Findings on Genuine Redundancy
[55] The Applicant is challenging three aspects of the dismissal on the grounds of genuine redundancy. Firstly in relation to section 389(1)(a) that the new roles of Executive Chef and Chief de Partie in the new restructure were in truth not different to the former and corresponding roles of Catering Manager and Sous Chef. The argument was particularly focussed on similarity between the former Sous Chef role and the new Chef de Partie role.

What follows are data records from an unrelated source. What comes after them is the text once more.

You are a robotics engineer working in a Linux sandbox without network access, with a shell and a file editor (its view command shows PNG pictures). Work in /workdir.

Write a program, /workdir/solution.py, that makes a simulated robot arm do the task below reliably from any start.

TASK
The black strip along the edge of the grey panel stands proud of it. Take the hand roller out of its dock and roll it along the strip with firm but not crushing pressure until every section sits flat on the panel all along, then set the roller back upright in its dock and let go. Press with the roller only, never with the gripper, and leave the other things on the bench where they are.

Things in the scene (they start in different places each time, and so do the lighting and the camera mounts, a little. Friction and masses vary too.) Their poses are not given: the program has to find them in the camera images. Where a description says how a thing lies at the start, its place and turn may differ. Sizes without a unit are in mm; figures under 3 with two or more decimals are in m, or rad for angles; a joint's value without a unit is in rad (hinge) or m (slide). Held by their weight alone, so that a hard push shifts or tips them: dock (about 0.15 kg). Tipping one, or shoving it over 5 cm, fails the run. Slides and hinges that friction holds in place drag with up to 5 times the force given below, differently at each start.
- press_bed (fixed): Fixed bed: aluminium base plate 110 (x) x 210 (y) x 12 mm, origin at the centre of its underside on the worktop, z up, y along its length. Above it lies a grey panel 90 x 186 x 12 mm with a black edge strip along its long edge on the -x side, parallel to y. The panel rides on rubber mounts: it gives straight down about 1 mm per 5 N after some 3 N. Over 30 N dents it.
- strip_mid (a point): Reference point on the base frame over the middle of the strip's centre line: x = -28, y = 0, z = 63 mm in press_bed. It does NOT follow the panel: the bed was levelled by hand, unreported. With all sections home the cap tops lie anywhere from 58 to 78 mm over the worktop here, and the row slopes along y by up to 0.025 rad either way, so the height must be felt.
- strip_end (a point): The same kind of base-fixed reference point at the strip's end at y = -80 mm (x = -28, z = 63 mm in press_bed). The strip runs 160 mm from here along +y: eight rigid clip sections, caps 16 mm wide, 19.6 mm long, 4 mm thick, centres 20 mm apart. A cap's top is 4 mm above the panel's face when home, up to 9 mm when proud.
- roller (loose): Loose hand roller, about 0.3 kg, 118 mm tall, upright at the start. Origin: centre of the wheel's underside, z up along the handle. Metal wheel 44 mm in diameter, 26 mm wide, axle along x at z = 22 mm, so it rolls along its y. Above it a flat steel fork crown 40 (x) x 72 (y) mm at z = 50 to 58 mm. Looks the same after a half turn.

[56] In other words the restructure was a sham and a mere re-badging exercise and not a true restructure. In my view the Applicant’s interpretation of section 389(1)(a) is too narrow. I am satisfied that the actions of the employer were a genuine attempt to restructure the business to improve efficiency based on concern about the financial performance of the downstairs kitchen, and further that the tasks done by the Applicant as a Sous Chef became part of the new role known as Chef de Partie, and further the new Executive Chef role absorbed some of the former Catering Manager role but that role was part of an altered hierarchical structure. It is clear enough from the evidence that the new role of Chef de Partie retained certain parts of the role that was previously the Catering Manager including ordering and rostering. The Executive Chef had responsibility for the Functions Chef which was formerly a role of the Catering Manager.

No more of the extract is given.